In this way, the input conditions depending on the blast furnace furnace condition are determined by the above-mentioned safety interlock items (see the area surrounded by the dashed line in FIG. 2), and operation is continued within the allowable range of the turbine generator. As explained above, in the present invention, when the blast furnace furnace condition is unstable such as blast furnace slip, especially when the blast furnace gas pressure and gas flow rate suddenly decrease and the duration thereof is within a certain period of time,
Only during that time, the protective relay or protection device is closed and locked, and AQR operation or APFR operation is switched to AVR operation, so continuous operation is possible without causing serious equipment accidents even when furnace conditions are unstable such as blast furnace slippage. As a result, it is possible to dramatically improve the energy recovery rate, operation rate, and reliability of power generation supply, as well as to supply reactive power to the power distribution system and improve the power factor, as well as to trip the turbine during unstable blast furnace conditions. Due to the suspension of the command, the high temperature and high pressure dust gas flow associated with the forced septum valve can be suppressed, and as a result, dust adhesion in the blast furnace exhaust gas system, especially dry vision dust collectors, wet dust collectors, septum valve bags and pipes, has been suppressed. It has many excellent practical effects, such as preventing and cutting.

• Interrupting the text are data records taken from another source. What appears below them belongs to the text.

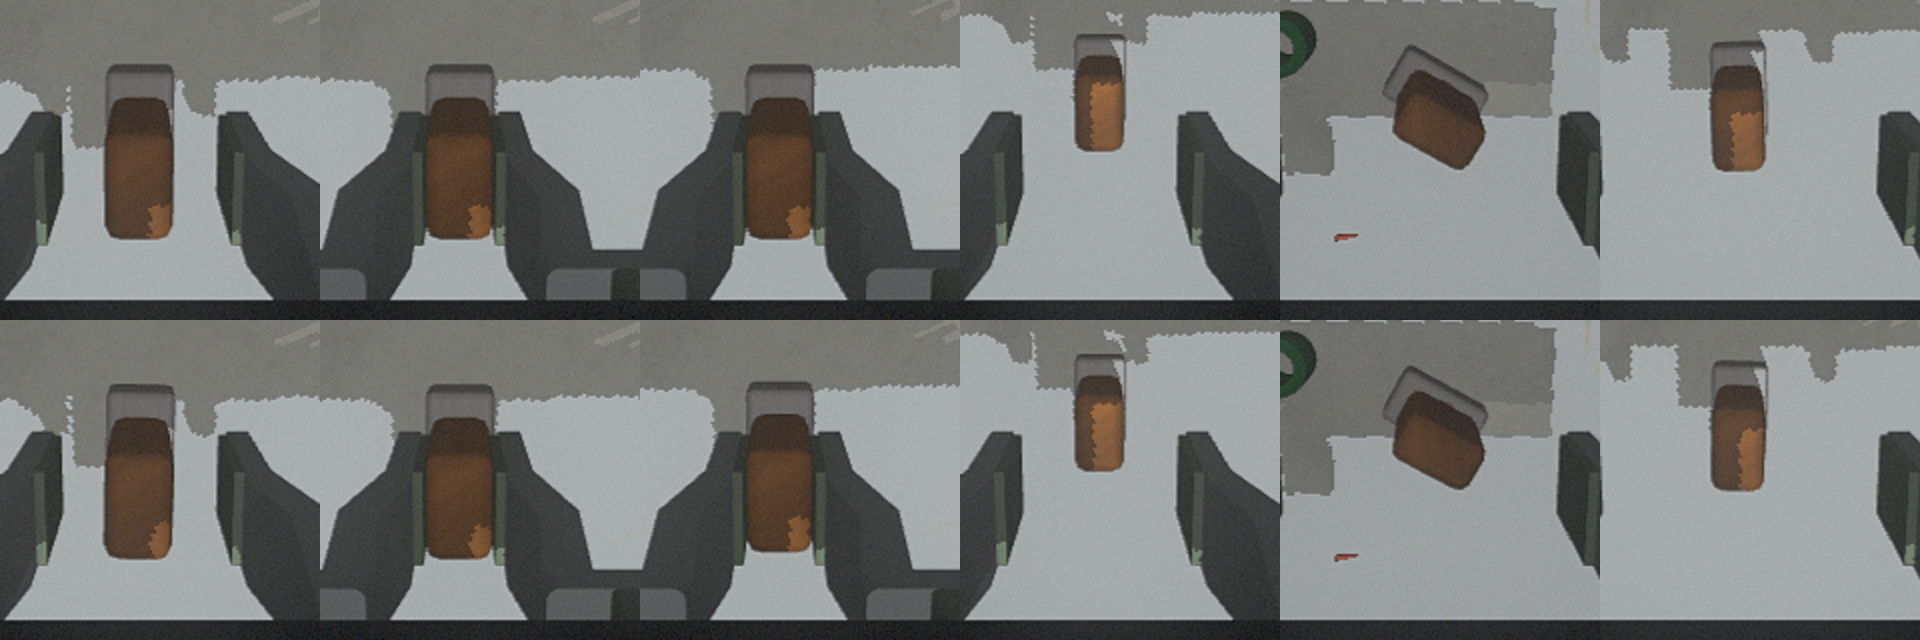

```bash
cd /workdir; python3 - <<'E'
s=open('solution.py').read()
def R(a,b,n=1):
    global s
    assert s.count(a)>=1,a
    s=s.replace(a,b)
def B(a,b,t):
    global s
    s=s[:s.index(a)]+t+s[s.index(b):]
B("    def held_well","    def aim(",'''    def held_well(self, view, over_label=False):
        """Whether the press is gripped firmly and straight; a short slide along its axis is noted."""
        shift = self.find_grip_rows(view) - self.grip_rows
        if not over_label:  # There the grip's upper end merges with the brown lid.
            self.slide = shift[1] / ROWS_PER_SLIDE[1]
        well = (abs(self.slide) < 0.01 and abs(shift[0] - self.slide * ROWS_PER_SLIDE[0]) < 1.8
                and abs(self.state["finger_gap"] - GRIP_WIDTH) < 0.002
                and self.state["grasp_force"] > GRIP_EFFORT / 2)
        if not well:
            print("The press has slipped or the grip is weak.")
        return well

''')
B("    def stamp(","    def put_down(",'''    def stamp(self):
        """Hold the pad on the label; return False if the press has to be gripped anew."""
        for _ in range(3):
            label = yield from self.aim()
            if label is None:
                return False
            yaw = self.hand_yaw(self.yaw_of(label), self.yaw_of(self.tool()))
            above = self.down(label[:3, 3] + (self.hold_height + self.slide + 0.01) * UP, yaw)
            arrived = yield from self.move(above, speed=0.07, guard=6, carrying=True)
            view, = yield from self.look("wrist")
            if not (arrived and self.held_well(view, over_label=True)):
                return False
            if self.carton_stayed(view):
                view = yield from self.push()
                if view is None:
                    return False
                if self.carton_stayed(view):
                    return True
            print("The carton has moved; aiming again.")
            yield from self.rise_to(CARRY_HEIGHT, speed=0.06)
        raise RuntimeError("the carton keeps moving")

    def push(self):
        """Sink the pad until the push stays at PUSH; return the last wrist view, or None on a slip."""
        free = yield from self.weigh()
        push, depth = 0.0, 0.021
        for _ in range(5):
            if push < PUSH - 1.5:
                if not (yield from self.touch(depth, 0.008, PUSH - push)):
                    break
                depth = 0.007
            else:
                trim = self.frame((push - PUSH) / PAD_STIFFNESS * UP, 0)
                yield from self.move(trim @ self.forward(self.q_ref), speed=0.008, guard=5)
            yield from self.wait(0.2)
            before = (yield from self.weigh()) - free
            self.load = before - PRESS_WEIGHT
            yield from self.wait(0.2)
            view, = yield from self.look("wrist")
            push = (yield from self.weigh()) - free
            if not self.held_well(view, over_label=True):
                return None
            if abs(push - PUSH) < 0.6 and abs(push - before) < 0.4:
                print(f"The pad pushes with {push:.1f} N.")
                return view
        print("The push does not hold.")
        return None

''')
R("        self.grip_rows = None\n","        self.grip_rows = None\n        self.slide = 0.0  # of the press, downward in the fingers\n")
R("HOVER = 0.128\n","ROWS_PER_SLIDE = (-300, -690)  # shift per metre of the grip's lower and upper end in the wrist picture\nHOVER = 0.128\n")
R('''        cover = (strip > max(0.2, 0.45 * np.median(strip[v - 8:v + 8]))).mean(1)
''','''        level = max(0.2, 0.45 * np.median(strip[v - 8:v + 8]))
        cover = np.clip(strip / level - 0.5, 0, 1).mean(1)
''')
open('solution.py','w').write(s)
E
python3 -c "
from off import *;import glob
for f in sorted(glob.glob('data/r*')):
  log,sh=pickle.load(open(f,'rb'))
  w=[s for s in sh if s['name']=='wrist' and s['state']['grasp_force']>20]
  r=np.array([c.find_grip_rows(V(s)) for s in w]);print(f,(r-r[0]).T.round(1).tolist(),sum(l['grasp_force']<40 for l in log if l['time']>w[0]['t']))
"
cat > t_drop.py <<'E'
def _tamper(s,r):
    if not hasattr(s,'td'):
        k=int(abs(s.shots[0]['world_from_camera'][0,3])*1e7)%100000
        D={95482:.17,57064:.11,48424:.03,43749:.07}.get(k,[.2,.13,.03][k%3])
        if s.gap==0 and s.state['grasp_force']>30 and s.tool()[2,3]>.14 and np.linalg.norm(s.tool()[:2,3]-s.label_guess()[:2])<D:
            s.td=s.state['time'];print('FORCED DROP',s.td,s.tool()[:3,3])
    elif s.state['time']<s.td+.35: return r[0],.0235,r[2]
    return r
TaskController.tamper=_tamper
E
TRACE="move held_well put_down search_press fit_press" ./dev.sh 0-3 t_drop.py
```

[Brief explanation of the drawing]

Fig. 1 is a schematic diagram showing an example of a blast furnace exhaust gas system incorporating power generation equipment for carrying out the present invention, Fig. 2 is a block diagram showing the main parts of the safety interlock system, and Fig. 3
The figure is a graph showing changes in gas pressure, gas flow rate, and power generation output during blast furnace slip. 1... Blast furnace, 4... Septum valve device,
7...Furnace top pressure recovery power generation equipment, 10T...
...Turbine, 10G... Generator, 15... Security interlock device. Figure 2 Figure 3

Claims (1)

[Claims] 1 Blast furnace gas energy recovery power generation in which gas turbine power generation equipment for recovering blast furnace gas pressure energy is installed in the blast furnace exhaust gas system in parallel with a septum valve device, and these power generation equipment and the septum valve device control the furnace top pressure and generate electricity. In the equipment operation method, when there is a sudden increase in output due to unstable blast furnace conditions such as the occurrence of blast furnace slip, the turbine generator is operated continuously in constant power factor operation, constant excitation operation, or increased excitation, and then the blast furnace gas generation amount and When the furnace top pressure decreases, the protective relay and protection device are closed and locked for a certain period of time, and the turbine generator is switched to automatic voltage adjustment operation and operated, and during this period, the gas turbine generator equipment is operated without issuing a stop command. A method of operating a blast furnace gas energy recovery power generation facility during unstable blast furnace furnace conditions, characterized by continuing.